If you were visiting a new city, you would hope your travel agent would suggest restaurants with good atmosphere, good service, and good variety—not a vending machine at a gas station. Google wants to be a good travel agent. When you perform a search, you’re really asking Google to present a choice that is perfectly suited to your interests and needs. We call them search engines, but we really want them to be magic. We don’t want Google to give us a hassle, or a plethora of options to sift through—we want answers. We want Google to read our minds and make life easier.

Google updates it’s natural search algorithms hundreds of times a year to help meet these expectations. As SEOs and business owners, it is our job to help Google with this burden. It’s expected that the more our intentions are amiable, the more likely Google will take our hints. The more we push against Google, the less likely we’ll have any long term natural search success.

The ecommerce space is already pretty tricky, full of technical obstacles (sometimes due to some less intuitive dynamic platforms), ROI goals, and plenty of competition. With Google’s ongoing evolution, it’s important to take an honest look at your online store. Is it merely a vending machine? Think about it—a vending machine gives us a window into a flat product collection. We’re also given buttons for selecting a particular product, and a mechanical payment system. The most exciting part of this shopping experience is waiting for the delivery of the product. As far as good experiences go, this is pretty low on thrills. There typically is no better way to “connect” with a vending machine. Browse, choose, pay, wait, receive and walk away. Will you return? Probably not, unless it’s your last convenient choice.

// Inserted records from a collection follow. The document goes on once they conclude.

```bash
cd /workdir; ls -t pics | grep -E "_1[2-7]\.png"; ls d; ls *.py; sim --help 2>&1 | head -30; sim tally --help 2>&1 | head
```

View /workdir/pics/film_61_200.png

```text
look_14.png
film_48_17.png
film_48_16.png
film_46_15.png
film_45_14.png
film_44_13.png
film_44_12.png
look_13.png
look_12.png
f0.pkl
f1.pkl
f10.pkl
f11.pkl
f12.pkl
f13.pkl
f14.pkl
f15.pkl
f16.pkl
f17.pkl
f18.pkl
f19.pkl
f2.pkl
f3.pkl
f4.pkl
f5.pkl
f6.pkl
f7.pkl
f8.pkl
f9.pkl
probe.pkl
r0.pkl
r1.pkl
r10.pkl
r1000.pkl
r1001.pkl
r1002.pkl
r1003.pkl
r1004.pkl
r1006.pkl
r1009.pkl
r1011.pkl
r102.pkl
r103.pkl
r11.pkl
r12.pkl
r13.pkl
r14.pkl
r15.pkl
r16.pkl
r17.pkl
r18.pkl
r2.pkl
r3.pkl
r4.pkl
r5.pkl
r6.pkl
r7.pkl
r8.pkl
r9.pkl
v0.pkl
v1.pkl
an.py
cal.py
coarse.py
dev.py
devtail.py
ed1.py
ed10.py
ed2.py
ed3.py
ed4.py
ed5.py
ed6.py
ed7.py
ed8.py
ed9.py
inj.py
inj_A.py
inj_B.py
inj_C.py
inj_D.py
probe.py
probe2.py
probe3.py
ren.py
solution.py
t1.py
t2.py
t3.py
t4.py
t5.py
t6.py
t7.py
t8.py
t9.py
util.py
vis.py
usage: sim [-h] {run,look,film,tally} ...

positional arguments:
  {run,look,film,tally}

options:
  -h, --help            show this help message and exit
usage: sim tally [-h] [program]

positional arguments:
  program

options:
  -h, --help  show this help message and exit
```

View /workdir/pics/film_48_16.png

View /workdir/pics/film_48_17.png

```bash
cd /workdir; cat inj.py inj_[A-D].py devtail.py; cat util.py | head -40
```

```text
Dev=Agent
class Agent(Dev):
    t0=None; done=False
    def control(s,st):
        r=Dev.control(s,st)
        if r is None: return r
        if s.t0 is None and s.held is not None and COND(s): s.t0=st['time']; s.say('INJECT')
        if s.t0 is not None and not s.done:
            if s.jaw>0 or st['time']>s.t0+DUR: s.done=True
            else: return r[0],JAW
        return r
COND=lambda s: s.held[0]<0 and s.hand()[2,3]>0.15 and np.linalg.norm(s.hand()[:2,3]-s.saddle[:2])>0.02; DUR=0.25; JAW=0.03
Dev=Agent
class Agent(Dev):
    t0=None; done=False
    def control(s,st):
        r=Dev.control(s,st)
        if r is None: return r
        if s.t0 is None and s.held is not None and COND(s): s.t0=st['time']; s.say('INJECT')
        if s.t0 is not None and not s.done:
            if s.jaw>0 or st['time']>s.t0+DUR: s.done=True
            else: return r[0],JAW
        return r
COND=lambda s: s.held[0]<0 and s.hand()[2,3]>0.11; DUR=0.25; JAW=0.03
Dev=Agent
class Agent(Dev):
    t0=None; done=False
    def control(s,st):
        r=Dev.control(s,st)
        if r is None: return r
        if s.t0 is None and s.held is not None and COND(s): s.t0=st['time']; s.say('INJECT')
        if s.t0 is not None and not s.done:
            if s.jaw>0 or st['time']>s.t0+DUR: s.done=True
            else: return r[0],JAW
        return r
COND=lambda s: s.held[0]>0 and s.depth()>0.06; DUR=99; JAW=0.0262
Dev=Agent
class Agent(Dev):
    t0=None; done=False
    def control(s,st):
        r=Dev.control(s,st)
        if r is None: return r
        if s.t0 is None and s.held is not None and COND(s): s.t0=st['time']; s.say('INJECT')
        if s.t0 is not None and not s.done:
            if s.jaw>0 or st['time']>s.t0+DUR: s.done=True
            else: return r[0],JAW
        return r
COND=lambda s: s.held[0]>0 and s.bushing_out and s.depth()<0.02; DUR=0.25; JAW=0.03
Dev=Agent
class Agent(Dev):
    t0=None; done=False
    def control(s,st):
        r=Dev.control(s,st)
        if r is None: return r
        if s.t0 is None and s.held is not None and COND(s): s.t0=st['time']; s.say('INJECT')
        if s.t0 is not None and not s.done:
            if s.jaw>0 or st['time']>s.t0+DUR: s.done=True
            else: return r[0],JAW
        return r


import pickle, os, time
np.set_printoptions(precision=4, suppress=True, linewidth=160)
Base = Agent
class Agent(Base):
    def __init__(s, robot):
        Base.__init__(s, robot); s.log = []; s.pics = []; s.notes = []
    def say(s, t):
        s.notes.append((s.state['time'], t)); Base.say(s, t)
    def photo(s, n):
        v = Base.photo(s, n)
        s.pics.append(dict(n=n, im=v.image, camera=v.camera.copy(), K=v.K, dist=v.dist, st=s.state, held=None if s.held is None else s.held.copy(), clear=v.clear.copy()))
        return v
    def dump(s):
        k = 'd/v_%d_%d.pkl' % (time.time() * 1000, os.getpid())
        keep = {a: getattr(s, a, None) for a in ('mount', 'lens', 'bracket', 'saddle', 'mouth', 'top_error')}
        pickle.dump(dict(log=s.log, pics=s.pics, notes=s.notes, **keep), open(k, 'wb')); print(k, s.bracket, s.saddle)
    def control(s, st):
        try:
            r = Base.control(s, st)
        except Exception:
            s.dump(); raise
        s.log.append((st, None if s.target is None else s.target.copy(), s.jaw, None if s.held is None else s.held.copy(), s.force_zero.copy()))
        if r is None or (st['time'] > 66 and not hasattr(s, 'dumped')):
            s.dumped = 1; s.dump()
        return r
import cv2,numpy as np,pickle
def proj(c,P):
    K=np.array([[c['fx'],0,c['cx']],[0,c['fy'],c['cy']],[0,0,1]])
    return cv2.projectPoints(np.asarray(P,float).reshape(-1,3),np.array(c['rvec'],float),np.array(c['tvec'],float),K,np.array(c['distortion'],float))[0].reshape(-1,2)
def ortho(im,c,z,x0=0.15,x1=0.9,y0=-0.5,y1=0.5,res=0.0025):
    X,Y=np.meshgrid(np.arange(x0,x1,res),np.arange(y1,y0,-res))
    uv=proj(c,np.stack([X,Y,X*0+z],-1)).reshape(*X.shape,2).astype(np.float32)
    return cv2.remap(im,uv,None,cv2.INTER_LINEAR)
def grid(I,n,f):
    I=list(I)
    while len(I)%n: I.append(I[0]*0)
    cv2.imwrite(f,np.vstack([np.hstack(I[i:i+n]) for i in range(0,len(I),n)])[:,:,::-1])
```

Google’s algorithms look for the contextual relevance, trust and authority that it just can’t get from vending machine type website. If this lo-fi experience is the only thing you’re providing your online customers, you’re likely not pulling in the amount of natural search success you could be obtaining. The shopping experience benefits when it becomes more stimulating and personal. No matter what they’re in the market for—from food, to clothing, to hardware—a consumer is happier with their purchase when they’re engaged. Search engines know this. Since they’re already bringing the traffic to you and making themselves part of the equation, they want to benefit from the customer’s happiness as well.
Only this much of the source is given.